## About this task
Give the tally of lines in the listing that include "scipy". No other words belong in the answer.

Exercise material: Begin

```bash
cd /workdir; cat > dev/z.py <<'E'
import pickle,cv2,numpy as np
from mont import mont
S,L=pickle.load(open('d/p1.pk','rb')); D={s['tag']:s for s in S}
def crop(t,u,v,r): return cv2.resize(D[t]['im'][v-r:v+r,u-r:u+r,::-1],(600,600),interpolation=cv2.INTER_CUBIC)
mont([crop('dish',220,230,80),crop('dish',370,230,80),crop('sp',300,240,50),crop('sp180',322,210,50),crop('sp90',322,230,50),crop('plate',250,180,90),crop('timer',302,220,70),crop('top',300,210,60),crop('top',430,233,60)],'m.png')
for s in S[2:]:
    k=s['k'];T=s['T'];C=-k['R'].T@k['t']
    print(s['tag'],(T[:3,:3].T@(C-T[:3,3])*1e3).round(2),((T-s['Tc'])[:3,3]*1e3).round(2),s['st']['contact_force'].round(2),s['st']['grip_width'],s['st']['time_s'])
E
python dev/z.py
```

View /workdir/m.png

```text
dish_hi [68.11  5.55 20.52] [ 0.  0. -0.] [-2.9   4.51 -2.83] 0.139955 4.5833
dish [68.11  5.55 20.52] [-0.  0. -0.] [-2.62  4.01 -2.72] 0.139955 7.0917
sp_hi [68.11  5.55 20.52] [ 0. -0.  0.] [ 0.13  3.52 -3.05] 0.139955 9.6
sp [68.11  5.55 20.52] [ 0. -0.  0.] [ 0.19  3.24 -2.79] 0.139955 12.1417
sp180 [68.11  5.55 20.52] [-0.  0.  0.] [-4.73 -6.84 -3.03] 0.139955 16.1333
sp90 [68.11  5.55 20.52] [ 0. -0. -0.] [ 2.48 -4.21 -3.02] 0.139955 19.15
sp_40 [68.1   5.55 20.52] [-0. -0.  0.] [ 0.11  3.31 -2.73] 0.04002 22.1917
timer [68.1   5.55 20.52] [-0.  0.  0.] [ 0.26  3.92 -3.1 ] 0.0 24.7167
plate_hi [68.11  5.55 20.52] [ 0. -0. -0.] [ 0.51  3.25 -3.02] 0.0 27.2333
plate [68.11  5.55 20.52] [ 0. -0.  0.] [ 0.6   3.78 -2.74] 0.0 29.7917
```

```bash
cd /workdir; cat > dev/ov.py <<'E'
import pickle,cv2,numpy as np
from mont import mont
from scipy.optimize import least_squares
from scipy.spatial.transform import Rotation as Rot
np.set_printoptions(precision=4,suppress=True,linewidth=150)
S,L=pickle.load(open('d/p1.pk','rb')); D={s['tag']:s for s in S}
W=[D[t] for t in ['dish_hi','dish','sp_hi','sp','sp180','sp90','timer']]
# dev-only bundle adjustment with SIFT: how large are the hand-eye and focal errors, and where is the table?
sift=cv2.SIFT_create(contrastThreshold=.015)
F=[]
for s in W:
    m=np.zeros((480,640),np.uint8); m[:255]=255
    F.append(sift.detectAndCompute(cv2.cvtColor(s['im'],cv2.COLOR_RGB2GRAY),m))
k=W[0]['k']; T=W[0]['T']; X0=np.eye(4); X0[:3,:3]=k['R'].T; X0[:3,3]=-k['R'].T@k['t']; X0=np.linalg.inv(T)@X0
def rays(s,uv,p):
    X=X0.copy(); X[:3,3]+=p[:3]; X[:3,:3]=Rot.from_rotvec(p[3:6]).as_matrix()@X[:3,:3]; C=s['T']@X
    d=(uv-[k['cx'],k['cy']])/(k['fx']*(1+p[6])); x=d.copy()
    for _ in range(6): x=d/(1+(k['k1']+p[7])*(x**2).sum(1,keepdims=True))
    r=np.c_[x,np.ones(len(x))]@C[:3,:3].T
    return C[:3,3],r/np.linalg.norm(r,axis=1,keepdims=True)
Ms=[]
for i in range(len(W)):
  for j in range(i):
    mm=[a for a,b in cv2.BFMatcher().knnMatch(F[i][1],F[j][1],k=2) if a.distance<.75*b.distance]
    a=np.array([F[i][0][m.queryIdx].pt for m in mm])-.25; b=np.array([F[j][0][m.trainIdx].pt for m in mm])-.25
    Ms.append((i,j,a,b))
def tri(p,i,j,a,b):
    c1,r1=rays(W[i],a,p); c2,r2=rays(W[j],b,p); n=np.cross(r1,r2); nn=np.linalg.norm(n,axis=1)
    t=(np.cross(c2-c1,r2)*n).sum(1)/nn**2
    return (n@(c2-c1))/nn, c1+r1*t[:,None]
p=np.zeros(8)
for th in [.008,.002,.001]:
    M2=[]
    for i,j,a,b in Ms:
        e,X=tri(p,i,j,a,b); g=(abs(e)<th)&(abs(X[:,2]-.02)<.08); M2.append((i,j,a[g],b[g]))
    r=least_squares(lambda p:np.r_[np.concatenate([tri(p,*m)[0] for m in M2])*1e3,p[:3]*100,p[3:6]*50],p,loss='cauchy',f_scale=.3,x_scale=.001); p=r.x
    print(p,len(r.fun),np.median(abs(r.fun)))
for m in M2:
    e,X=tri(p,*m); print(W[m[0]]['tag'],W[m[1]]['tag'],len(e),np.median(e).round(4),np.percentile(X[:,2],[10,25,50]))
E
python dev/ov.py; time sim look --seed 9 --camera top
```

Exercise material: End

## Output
2